Clifford Geertz é o antropólogo
americano que apresentou suas teorias em duas frentes para análises de Campo:
por um lado, o estudo simbólico atrás do significado cultural que se revela no
estudo das cosmogonias, mitos, ritos e hierarquias presentes na economia diária
do povo; por outro, o estudo hermenêutico, buscando a interpretação por trás
dos fatos sociais do povo.
A vertente fundada por Geertz
ficou conhecida como Antropologia hermenêutica ou interpretativa. O
antropólogo, para Geertz, deve ir muito além da descrição dos fatos sociais:
ele deve buscar os significados por trás desses fatos. Mas o que mais tem me
atraído às teorias de Geertz é o fato da importância que ele dá à Cultura, especialmente
às culturas complexas, multifacetadas e multiétnicas e plurirreligiosas. Porém,
ao lado dessa perspectiva cultural, ele coaduna o papel do indivíduo como
sujeito histórico, agente histórico de transformação. Além disso, Geertz trás
para a Antropologia o auxílio da psicologia, da literatura, da filosofia e da
semiótica.
“A vida entre os antros e outros
ensaios”, da Editora Vozes, publicado em 2015, na Coleção Antropologia, mostra
Geertz em toda sua dimensão e inteligência. Ele “falava e lia em árabe, dois ou
três dos incontáveis dialetos indonésios, alemão, francês, espanhol, uma ou
duas frases em japonês”. A especialidade dele, se assim posso expressar, é o
mundo islâmico, o mundo árabe e a diferença entre um e outro. Os seus escritos
discorrem sobre povos que foram atingidos pelo Islã, mas que guardam em si a
tensão de ver conviver em seus territórios e governos tanto cristãos, como protestantes,
católicos, hindus, mórmons e as muitíssimas expressões religiosas nativas.

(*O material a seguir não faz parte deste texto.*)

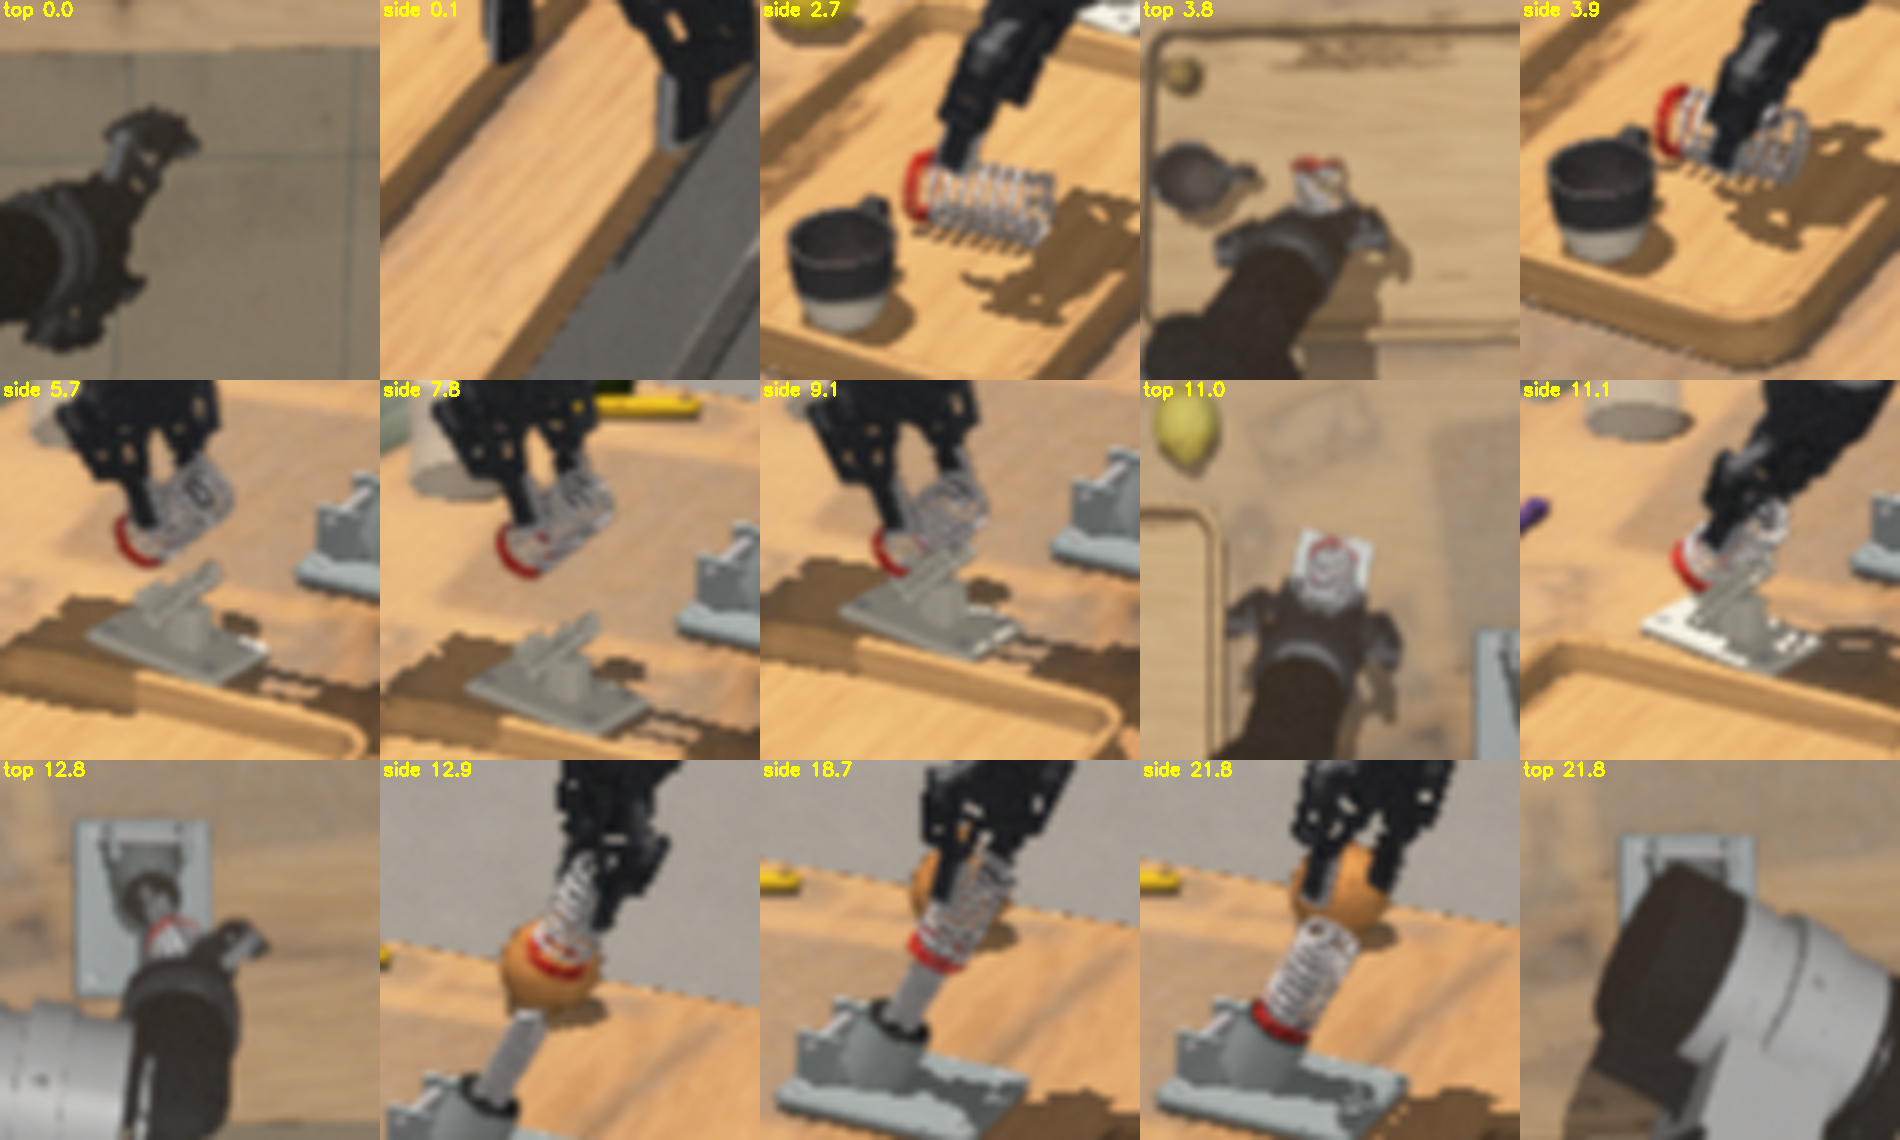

Aqui, nesse ponto, minha atração torna-se evidente, pois muito mais completo e
investigador é Geertz do que, por exemplo, Lévi-Strauss, quando tentamos
trabalhar com as realidades indígenas no Brasil, realidades também sob a tensão
de uma sociedade plural.
Dentre os vários ensaios
presentes no livro, quero destacar, primeiramente, todos os que descrevem
Marrocos e a Indonésia, alvos de décadas de pesquisa de Geertz e que me
deixaram com aquela sensação de “inteligência humilhada”, pois não há assunto
algum na minha vida pessoal ou acadêmica que eu domine de maneira tão vasta e
profunda como Geertz o faz quando se debruça a entender as sociedades árabes e
muçulmanas. O conhecimento histórico, religioso, social, político dessas
sociedades revelam um antropólogo estudioso, dedicado e profundo.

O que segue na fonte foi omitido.